00:45:16.500 But there's something about, I mean, just based on these two examples, I would expect that
00:45:23.900 being able to reframe what one is doing, even if one has to do it, which is to say, think
00:45:31.560 differently about one's situation, and pay attention more carefully to one's experience, which is
00:45:39.280 to say, actually become interested even in what is routine and repetitive.

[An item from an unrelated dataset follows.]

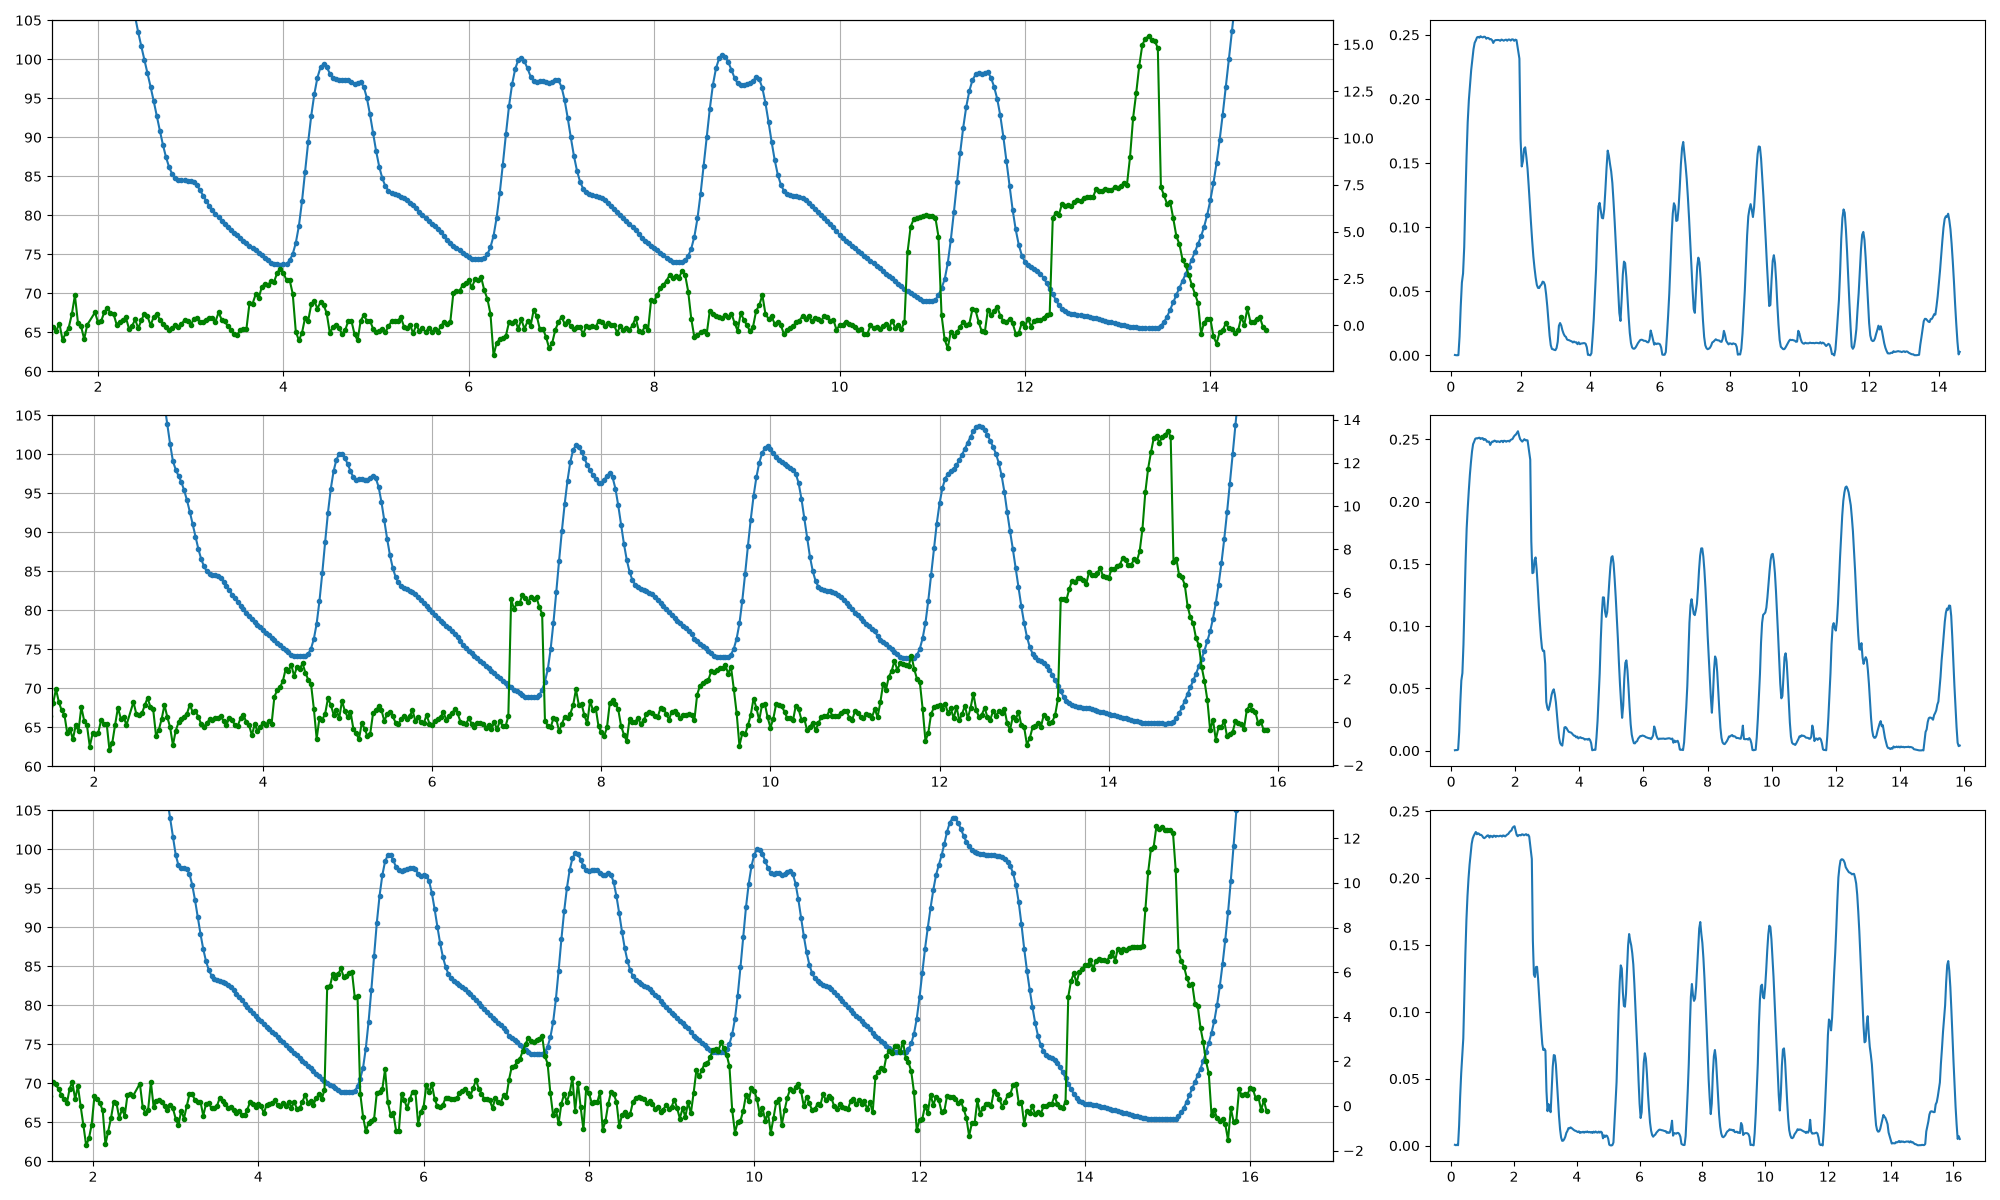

00:45:45.860 Again, I'm not discounting the fact that making substantive changes to what one is doing may
00:45:50.060 in fact be warranted.
00:45:51.000 But it is just possible to not be unhappy doing something that is classically boring and
00:45:57.720 menial and without purpose.
00:46:00.560 Ironically, what happens when you look at what people do when they join religious cults or
00:46:06.880 religion, traditionally, they submit themselves to some course of training that is about crushing
00:46:15.480 or at least rebuffing their egocentricity and their notion of deriving meaning from their
00:46:22.320 extrinsic accomplishments and the story they're telling themselves about how they're not normal,
00:46:27.600 they're extraordinary in some way. And so you have these Ivy League-trained attorneys and
00:46:32.700 businessmen going to Rajneesh's ashram and they're being asked to scrub toilets and dig
00:46:38.420 ditches. I mean, it's a cliche of what happens to a self-important person who's successful when he or
00:46:44.320 she gets into the company of some religious adept, whether he's a fraud or not. But the truth is,
00:46:50.220 it actually works for people. People are not pretending to have punched through to some new
00:46:56.540 level of will-being and happiness.